Spatial Filtering in Iris

This is a guide to understanding the processing steps that are applied to both filtered and unfiltered data layers in GDS results, viewed in Iris.

Deformation time series results derived from InSAR are relative in two ways; the results can only show how the surface changed in time and in space relative to other points in time and in space. This means that the results must be referenced to an epoch (time), typically the first one, and deformation at that epoch is set to be zero.

Additionally, the results must be referenced in space. Often results are referenced to a point, which we will call P. All deformation results are then reported relative to the deformation at P. InSAR derived motion can be thought of as similar to periodic survey results where all elevation data is reported relative to a particular point.

This leads to the question of where to choose P.  This problem is described in some detail here. At a high level, P ideally would be at a location that is not deforming (e.g. is completely stationary), is close to the area of interest, and is located at a point where the SAR signal has minimal phase-noise (i.e. the deformation at that point is reliable). It is often hard to satisfy all these constraints, and this can lead to artifacts. If P is selected to be a point that is sinking, the InSAR results will report everywhere far from P as uplifting (and, by construction, report P as stationary.) If P is far from the area of interest, atmospheric effects will degrade the quality of the measurement at the area of interest. If the SAR imagery has lots of phase noise at P, that phase noise will impact all points in the reported deformation results. Further, a successive analysis may not include point P due to loss of coherence, making comparisons difficult.

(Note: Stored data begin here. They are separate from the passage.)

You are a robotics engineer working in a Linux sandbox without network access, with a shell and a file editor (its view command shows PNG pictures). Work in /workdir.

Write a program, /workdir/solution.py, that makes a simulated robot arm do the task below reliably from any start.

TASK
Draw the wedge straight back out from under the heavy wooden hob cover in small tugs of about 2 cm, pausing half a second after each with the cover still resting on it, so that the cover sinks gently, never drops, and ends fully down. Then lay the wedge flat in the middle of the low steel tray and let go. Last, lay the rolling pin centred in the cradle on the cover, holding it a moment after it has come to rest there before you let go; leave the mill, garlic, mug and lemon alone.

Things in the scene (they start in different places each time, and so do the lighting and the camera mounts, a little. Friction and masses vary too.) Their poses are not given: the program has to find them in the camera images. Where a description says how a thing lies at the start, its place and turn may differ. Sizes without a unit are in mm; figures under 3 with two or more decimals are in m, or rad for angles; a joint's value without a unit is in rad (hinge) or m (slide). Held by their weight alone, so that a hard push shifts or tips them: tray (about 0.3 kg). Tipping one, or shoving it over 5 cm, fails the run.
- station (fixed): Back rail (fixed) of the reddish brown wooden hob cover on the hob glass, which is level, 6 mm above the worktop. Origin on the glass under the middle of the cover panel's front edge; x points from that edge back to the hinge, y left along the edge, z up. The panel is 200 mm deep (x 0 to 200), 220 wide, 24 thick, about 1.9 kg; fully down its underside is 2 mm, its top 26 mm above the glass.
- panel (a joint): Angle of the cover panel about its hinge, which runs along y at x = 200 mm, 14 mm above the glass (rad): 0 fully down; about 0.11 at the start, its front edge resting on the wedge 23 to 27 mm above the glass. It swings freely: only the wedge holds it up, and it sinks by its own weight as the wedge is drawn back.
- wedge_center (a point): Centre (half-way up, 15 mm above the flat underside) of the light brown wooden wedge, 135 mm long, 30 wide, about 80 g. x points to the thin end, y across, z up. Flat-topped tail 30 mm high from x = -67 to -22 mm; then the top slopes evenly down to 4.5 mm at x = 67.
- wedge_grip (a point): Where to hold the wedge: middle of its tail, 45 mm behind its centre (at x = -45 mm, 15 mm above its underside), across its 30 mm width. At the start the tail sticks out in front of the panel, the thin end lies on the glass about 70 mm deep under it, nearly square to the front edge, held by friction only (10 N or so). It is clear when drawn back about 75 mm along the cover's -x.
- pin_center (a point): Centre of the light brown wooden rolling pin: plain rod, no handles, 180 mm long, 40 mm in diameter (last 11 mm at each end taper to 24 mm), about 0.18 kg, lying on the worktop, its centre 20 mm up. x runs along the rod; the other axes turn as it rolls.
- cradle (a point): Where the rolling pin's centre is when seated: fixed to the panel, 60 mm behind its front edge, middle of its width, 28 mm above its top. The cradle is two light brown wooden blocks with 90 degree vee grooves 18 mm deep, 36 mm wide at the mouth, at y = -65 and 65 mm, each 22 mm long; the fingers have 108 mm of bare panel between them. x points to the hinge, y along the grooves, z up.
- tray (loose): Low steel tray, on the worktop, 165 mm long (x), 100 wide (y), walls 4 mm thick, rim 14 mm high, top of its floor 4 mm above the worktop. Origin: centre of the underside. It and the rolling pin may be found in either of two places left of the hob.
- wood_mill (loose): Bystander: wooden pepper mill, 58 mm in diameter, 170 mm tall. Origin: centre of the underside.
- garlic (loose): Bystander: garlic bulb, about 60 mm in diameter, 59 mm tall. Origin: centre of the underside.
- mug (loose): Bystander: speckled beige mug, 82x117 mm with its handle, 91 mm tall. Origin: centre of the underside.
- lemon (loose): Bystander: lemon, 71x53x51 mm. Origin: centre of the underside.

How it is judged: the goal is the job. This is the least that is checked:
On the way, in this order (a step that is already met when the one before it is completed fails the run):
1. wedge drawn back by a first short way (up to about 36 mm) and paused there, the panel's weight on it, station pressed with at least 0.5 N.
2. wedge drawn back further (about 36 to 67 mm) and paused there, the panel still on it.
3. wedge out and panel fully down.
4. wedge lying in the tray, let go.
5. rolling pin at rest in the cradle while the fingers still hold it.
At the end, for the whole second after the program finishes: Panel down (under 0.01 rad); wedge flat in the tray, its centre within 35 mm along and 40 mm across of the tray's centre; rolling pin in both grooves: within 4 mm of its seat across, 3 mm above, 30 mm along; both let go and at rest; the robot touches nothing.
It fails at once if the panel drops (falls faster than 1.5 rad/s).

To address this, GDS uses a spatial filtering algorithm to remove the long-wavelength deformation trend from the data, and to isolate areas of localized deformation. Essentially, the deformation at any point is reported relative to the surrounding deformation. The process of removing a large spatial trend preserves the qualitative deformation results, without requiring a reference point. The image below shows an example of this over an open pit mine, where we can see that the large subsidence of the pit wall is captured after removing the long range spatial trend. Put another way, the subsidence at the pit wall is distinct from the large scale subsidence.

 

We are able to recreate this signal in our unfiltered layer by moving the reference (shown as an orange marker below) to one of the stable points away from the pit wall. In this layer, spatial filtering has not been applied, the deformation is reported relative to the orange marker, and if we moved the green test point to the orange marker we would report identically zero. 

Spatial filtering solves a number of problems for us, but it does not work perfectly in all scenarios; for example, it may remove some of the actual signal we would like to measure, or a very large signal may also still bias surrounding data. For this reason, within our Iris interface, we also provide the unfiltered data, referred to as “LOS (Unfiltered)”, “Up (+) Down (-) Unfiltered”, and “East (+) West (-) (Unfiltered)”, depending on which dataset you’re looking at. This will display the motion at the green point relative to the orange point. We recommend placing the reference point (orange) at a spot near the area of interest but in a spot that is not part of the mining complex. This layer can also be useful for comparing the motion across sharp boundaries to understand the differential motion across points.